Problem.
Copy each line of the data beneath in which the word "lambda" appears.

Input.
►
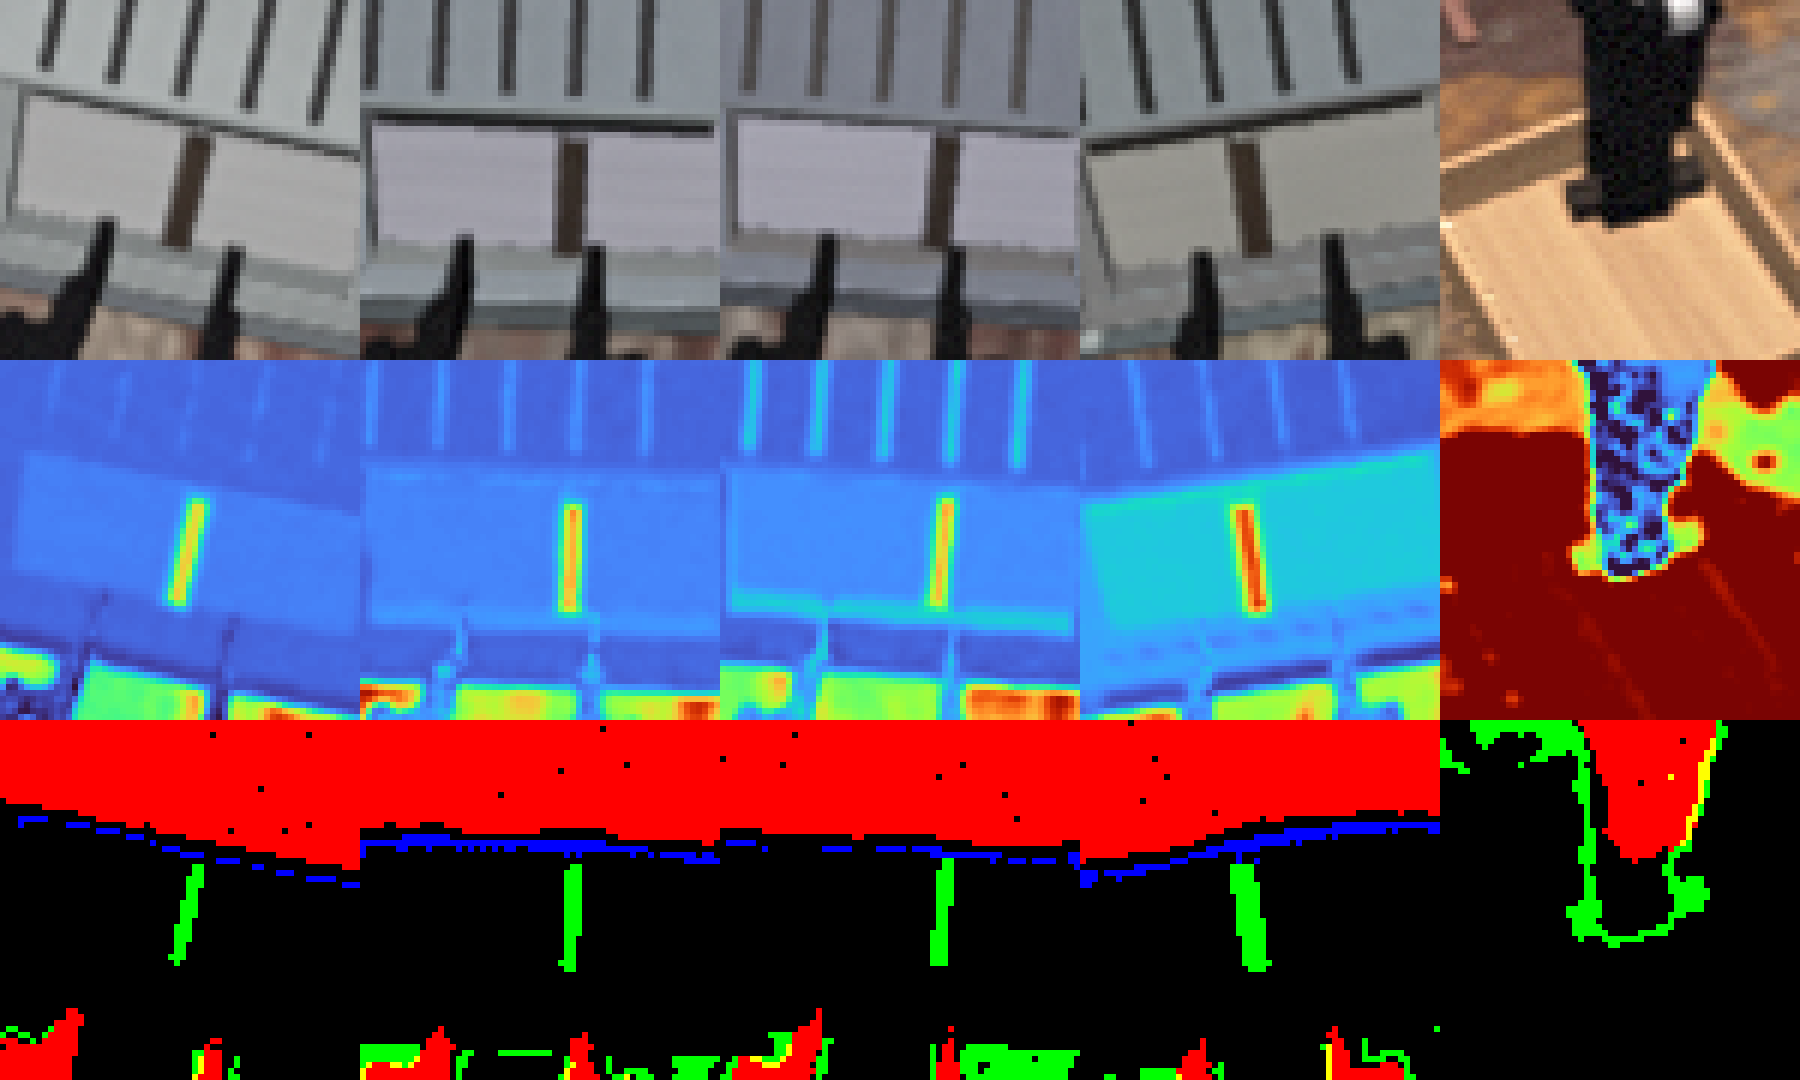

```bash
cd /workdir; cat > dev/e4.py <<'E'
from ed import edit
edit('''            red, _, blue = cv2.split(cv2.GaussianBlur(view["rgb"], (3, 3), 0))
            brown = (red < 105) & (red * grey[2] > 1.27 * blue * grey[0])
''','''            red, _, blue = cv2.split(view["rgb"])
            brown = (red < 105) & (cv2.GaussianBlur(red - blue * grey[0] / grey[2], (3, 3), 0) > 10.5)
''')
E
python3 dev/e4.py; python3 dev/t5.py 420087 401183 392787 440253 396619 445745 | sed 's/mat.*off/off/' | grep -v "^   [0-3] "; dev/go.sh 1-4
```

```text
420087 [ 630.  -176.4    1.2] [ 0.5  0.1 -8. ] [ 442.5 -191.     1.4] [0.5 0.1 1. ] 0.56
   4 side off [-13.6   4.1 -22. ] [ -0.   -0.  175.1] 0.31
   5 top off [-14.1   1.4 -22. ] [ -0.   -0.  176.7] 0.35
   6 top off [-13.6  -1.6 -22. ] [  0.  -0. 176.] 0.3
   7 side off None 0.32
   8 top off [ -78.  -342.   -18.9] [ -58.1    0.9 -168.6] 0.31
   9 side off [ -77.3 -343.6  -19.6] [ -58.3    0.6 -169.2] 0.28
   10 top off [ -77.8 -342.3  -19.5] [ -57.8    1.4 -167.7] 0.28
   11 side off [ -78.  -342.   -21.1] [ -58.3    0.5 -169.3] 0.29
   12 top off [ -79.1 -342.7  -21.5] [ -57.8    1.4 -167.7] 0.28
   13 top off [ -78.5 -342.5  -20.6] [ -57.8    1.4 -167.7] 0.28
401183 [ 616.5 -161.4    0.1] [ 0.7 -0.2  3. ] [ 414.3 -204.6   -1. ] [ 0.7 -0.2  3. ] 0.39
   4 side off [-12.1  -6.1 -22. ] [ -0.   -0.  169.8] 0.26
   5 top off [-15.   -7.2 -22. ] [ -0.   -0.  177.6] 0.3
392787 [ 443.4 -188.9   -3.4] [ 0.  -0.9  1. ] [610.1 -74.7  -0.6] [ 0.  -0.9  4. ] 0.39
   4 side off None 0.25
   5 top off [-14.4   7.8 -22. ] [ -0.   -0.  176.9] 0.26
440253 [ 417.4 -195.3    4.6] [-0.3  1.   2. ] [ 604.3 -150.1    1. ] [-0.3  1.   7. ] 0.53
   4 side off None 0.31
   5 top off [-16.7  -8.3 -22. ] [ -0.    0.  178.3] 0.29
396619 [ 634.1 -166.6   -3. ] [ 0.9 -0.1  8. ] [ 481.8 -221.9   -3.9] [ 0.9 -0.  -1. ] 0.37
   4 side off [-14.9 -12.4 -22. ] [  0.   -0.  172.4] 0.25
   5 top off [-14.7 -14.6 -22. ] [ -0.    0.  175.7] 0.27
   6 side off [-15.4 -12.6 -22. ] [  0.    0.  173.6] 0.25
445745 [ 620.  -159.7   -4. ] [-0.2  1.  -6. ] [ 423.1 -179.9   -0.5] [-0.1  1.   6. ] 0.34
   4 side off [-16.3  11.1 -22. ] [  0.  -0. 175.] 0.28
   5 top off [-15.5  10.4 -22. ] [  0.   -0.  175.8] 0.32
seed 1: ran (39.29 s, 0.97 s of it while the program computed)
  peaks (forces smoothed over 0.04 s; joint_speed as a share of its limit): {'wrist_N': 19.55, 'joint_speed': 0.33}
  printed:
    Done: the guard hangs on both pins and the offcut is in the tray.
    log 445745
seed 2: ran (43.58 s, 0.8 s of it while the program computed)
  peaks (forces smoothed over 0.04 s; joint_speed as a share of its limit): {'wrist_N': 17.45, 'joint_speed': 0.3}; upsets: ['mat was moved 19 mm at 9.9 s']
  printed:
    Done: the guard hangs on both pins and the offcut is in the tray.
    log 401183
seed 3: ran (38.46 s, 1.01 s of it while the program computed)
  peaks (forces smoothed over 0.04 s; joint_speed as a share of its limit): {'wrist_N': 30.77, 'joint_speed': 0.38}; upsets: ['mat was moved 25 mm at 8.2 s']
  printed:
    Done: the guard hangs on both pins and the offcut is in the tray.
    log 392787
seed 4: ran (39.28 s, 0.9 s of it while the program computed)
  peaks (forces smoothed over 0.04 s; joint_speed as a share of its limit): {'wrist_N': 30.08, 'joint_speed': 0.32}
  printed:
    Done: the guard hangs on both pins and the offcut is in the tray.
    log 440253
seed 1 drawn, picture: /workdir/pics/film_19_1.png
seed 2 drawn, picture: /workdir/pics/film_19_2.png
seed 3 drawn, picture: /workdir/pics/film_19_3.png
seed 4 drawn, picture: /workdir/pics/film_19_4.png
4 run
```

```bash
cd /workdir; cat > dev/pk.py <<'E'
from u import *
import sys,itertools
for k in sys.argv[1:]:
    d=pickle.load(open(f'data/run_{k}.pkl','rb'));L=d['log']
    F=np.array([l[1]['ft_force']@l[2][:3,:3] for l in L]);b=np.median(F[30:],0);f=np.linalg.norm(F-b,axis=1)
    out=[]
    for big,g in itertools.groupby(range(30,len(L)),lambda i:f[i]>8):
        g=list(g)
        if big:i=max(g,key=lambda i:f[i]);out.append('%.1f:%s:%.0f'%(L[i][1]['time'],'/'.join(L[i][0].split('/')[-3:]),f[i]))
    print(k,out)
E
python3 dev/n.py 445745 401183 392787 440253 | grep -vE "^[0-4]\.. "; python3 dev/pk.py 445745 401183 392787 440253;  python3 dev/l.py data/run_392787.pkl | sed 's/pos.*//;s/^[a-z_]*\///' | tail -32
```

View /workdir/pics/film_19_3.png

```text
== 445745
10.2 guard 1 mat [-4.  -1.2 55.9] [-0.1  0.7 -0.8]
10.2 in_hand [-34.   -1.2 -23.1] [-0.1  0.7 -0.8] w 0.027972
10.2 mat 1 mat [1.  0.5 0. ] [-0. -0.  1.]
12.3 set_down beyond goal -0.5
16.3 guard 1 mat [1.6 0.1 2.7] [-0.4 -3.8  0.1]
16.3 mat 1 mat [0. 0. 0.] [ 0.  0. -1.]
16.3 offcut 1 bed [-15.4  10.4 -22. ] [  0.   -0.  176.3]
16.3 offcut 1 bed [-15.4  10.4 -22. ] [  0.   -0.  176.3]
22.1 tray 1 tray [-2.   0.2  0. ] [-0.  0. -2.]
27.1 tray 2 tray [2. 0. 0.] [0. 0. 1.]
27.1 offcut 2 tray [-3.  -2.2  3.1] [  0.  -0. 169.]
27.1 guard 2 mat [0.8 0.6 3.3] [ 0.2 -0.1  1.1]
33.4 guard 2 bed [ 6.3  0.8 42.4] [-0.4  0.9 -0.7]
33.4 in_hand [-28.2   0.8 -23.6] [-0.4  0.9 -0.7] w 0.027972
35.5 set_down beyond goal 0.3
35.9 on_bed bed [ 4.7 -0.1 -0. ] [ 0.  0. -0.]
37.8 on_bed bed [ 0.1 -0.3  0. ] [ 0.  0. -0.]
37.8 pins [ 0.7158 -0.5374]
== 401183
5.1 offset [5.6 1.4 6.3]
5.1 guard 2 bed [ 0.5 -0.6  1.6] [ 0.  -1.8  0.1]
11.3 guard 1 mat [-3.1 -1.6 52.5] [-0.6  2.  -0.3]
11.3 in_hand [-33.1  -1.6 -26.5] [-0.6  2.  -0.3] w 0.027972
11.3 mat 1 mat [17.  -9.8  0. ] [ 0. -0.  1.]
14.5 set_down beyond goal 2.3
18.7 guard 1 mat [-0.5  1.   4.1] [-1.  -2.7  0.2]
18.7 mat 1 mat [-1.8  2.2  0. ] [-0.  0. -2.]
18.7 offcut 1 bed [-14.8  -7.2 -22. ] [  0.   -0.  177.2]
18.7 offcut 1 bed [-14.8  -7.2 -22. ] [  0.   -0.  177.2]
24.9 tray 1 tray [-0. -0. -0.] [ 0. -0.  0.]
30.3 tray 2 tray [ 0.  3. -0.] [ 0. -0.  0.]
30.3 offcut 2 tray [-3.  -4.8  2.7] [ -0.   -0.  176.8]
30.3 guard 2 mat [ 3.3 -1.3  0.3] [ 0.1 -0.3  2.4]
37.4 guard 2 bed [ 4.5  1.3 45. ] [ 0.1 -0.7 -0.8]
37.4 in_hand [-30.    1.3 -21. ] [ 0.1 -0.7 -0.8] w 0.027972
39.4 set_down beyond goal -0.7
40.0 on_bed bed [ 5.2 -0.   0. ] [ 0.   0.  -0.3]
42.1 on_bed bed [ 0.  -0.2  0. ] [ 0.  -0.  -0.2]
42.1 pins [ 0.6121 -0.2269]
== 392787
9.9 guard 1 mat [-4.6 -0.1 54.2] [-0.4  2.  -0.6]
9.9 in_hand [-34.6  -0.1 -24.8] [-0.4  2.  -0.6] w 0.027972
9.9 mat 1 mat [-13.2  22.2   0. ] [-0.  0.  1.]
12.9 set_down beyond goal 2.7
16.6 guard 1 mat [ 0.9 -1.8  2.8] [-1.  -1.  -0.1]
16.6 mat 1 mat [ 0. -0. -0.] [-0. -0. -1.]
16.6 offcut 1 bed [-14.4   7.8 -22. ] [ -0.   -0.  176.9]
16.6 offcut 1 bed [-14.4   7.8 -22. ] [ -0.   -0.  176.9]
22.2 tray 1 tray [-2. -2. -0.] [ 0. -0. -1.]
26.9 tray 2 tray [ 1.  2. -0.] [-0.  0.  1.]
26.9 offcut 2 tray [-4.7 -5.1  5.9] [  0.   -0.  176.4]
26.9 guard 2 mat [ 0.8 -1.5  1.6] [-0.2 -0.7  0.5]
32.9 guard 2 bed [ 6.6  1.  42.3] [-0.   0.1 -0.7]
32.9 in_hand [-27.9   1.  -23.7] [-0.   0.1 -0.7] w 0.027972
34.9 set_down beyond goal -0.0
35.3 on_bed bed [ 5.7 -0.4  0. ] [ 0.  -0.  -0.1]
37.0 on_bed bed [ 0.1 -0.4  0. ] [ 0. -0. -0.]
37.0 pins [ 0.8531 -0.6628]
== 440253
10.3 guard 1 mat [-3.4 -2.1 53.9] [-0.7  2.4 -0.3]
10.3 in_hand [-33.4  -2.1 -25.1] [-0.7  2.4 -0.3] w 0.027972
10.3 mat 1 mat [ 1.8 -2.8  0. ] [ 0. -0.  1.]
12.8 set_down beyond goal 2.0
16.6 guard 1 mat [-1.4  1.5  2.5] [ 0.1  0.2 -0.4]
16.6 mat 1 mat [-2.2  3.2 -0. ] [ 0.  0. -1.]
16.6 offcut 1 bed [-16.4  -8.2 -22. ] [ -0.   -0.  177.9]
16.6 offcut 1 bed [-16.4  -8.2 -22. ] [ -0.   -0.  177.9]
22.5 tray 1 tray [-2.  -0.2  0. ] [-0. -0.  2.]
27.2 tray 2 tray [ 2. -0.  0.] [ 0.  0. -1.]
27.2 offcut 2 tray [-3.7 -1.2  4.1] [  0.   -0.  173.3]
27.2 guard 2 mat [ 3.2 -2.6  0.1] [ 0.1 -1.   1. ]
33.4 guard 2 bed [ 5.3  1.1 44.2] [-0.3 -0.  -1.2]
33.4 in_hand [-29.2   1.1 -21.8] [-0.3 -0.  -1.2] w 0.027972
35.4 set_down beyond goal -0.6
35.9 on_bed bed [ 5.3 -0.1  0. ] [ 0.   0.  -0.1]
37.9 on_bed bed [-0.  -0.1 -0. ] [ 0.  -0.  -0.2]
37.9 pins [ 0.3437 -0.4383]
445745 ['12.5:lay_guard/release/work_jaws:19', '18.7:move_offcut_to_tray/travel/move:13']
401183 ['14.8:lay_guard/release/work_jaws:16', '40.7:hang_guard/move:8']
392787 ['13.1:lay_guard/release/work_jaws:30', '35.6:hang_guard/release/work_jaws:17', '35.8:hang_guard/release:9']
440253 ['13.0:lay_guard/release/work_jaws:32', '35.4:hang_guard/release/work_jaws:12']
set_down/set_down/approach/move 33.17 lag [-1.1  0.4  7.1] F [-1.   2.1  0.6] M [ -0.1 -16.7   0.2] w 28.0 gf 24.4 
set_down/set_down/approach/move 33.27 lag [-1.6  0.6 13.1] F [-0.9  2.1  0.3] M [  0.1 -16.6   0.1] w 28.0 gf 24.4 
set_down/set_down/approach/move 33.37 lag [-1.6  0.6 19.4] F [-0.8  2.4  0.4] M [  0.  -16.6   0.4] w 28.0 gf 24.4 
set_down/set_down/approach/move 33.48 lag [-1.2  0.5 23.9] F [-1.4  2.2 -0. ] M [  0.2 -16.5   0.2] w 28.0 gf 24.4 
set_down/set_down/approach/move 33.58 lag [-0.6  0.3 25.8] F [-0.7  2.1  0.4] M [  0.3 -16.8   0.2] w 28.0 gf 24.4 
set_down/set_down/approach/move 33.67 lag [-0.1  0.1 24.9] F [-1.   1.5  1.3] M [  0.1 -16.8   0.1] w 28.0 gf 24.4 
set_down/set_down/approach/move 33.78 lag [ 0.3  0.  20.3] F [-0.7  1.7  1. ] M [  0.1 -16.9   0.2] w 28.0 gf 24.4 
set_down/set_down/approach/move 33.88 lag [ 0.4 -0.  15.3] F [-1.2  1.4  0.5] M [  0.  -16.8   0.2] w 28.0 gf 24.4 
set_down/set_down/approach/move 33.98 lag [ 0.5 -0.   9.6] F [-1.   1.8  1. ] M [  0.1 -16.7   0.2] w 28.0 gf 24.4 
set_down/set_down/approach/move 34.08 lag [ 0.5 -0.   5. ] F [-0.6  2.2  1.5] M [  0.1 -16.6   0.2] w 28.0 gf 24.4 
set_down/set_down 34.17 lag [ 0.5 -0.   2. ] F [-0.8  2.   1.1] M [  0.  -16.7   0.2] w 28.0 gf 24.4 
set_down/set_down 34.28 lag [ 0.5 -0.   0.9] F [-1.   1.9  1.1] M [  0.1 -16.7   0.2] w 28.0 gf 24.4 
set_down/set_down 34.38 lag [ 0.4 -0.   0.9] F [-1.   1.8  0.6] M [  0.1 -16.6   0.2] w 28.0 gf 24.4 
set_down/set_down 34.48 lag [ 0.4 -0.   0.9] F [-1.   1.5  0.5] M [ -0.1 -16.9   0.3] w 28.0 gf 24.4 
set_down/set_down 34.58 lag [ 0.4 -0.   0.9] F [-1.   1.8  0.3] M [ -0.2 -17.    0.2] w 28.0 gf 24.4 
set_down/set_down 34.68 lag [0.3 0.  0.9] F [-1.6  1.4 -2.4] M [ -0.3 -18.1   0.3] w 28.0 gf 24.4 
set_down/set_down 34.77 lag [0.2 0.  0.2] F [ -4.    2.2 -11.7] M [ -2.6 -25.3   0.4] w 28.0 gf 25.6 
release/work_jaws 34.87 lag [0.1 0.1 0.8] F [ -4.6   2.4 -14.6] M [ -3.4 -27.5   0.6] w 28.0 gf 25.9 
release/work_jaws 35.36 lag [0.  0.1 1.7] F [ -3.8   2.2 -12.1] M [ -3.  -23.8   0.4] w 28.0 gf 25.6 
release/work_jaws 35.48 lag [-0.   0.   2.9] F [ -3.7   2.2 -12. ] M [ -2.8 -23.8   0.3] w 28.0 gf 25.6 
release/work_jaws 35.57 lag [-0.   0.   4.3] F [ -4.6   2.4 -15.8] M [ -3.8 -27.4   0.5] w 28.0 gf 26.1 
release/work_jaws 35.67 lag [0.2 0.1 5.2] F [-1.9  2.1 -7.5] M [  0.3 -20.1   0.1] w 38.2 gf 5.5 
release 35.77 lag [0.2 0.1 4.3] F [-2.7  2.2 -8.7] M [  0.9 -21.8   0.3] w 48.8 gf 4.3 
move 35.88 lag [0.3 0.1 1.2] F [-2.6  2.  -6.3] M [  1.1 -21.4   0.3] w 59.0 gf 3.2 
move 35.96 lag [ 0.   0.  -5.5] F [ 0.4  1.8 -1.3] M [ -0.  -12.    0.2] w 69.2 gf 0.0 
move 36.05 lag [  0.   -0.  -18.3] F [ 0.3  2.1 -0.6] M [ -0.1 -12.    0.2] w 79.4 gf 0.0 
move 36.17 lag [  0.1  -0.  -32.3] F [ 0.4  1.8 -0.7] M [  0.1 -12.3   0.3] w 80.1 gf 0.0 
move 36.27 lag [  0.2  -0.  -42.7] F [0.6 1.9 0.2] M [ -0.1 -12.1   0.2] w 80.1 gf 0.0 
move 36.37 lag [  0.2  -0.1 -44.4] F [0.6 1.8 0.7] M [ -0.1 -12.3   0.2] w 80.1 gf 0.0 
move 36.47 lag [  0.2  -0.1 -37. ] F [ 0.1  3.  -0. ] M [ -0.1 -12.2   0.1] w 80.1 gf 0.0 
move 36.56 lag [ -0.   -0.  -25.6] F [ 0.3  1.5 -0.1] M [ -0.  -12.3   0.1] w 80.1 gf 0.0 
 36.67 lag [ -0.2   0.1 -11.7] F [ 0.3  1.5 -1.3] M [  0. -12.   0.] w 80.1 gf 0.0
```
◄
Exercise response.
    for big,g in itertools.groupby(range(30,len(L)),lambda i:f[i]>8):
        if big:i=max(g,key=lambda i:f[i]);out.append('%.1f:%s:%.0f'%(L[i][1]['time'],'/'.join(L[i][0].split('/')[-3:]),f[i]))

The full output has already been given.